Growing bacterial colonies

I use computer simulations (with F. Farrel, D. Marenduzzo, and O. Hallatschek) to study the growth and ordering of rod-shaped bacteria in 2d bacterial colonies. We have recently published a paper showing how mechanical interactions between bacteria affect the growth of a bacterial colony.

I work with R. Allen and Pietro Cicuta on the transition from 2d to 3d growth in bacterial colonies trapped between a glass surface and an elastic agar slab.

I also work (with F. Farrel and O. Hallatschek) on on the establishment rate of new mutations in bacterial populations.

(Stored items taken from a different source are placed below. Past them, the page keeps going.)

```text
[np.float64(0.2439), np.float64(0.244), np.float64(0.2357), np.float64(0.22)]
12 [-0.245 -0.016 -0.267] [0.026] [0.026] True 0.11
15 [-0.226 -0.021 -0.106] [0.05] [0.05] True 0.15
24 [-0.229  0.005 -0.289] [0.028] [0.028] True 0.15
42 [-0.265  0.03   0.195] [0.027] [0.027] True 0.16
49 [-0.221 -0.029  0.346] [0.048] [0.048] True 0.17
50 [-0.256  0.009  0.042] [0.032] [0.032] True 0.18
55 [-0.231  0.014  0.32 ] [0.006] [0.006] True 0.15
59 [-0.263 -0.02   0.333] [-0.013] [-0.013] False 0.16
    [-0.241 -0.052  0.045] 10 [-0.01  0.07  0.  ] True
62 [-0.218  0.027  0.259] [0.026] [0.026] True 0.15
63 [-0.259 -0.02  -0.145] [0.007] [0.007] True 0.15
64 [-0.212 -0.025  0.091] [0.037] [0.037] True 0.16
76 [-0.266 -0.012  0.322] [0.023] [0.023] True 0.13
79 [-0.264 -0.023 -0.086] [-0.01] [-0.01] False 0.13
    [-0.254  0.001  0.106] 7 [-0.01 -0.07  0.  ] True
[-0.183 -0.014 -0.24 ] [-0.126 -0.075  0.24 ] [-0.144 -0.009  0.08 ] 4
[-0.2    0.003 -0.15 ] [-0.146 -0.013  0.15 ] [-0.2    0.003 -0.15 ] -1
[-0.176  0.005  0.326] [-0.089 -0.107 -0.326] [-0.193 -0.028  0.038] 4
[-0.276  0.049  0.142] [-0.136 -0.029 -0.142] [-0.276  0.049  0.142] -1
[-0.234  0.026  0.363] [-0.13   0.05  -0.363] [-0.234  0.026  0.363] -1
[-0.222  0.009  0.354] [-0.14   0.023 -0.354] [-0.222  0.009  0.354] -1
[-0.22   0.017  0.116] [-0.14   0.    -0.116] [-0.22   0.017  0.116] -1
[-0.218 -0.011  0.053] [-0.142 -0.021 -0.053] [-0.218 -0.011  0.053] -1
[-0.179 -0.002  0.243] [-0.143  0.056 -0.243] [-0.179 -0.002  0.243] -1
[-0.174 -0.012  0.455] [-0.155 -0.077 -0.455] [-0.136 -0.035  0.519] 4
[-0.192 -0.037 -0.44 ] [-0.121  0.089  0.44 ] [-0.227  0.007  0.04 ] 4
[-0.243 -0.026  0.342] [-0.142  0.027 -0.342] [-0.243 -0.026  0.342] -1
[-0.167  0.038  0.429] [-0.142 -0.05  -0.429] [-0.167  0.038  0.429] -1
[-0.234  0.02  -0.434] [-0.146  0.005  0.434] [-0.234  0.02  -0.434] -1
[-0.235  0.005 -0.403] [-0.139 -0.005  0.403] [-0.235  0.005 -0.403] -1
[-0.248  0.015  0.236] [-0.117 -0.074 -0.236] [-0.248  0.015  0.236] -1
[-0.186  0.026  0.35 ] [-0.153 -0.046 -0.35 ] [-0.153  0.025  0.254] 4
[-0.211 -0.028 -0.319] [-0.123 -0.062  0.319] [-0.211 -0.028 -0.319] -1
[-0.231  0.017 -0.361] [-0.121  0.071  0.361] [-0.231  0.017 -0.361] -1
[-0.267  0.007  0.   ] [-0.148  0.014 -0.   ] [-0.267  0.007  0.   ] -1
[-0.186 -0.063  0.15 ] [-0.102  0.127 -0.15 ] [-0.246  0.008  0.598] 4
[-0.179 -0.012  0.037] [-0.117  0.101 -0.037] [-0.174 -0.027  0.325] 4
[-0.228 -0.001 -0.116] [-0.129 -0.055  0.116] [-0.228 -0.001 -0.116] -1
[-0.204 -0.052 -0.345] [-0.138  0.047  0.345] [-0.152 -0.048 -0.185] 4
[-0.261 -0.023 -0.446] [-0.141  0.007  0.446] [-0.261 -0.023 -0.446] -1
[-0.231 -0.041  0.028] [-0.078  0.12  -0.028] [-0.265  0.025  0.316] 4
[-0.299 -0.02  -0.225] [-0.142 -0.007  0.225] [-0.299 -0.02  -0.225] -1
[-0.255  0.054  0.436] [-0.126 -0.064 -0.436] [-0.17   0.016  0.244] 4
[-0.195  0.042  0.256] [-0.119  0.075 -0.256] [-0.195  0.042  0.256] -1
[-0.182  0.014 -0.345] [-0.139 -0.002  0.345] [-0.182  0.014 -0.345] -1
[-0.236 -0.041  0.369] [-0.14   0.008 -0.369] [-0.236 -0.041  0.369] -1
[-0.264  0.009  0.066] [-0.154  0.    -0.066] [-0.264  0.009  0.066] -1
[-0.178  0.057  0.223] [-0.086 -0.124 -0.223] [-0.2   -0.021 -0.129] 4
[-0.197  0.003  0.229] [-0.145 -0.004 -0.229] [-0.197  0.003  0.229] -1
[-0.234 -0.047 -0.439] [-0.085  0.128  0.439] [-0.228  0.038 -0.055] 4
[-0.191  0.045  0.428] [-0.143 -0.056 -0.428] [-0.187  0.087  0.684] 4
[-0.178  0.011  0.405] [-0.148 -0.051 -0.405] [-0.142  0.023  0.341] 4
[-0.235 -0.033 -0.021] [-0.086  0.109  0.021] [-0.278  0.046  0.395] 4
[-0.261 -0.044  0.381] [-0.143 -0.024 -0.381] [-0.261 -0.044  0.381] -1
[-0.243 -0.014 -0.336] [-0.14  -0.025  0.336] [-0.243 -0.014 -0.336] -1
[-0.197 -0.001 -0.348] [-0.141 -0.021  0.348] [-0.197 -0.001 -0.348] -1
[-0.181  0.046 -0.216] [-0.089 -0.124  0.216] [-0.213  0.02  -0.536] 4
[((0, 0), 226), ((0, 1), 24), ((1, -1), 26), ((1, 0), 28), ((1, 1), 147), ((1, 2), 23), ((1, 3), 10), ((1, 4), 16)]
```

My PhD student Kuba Pastuszak simulates conjugation (a form of horizontal gene transfer) in bacterial colonies.

 

 

 

 

 

 

 

 

 

Rod-shaped, elastic bacteria growing in a narrow, vertical tube. The camera follows the moving front of the colony. Different colours correspond to different progenies of the few initial bacteria.

Biophysics

Spatial models of cancer

I work with M.A. Nowak, I. Bozic, and B. Vogelstein on spatial models of cancer progression. Cancer occurs when enough mutations accumulate to cause uncontrolled cell growth. Along with “driver” mutations that affect the rate of growth/death, many “passenger” mutations occur which initially do not confer any fitness advantage but may do so when conditions change, for example, as a result of chemotherapy. I am interested in how growth in space affects genetic diversity of solid tumours, the number of such passenger mutations, and the probability of tumour regrowth.

My PhD student Chay Paterson works on computer/mathematical models of tumors composed of multiple lesions (see the video below).

 

 

 

 

 

 

 

 

 

 

Example of a simulated solid tumour. Similar colours correspond to genetically similar cells. A half of the tumour has been cut off to better visualise its interior. You can see that different parts of the tumour have accumulated different mutations.

 

 

 

 

 

 

 

 

 

Simulation of a tumour composed of multiple lesions. When treatment begins, most of the tumour dies. This makes space for resistant cells that have occurred through spontaneous mutations during tumour growth and causes the tumour to re-grow.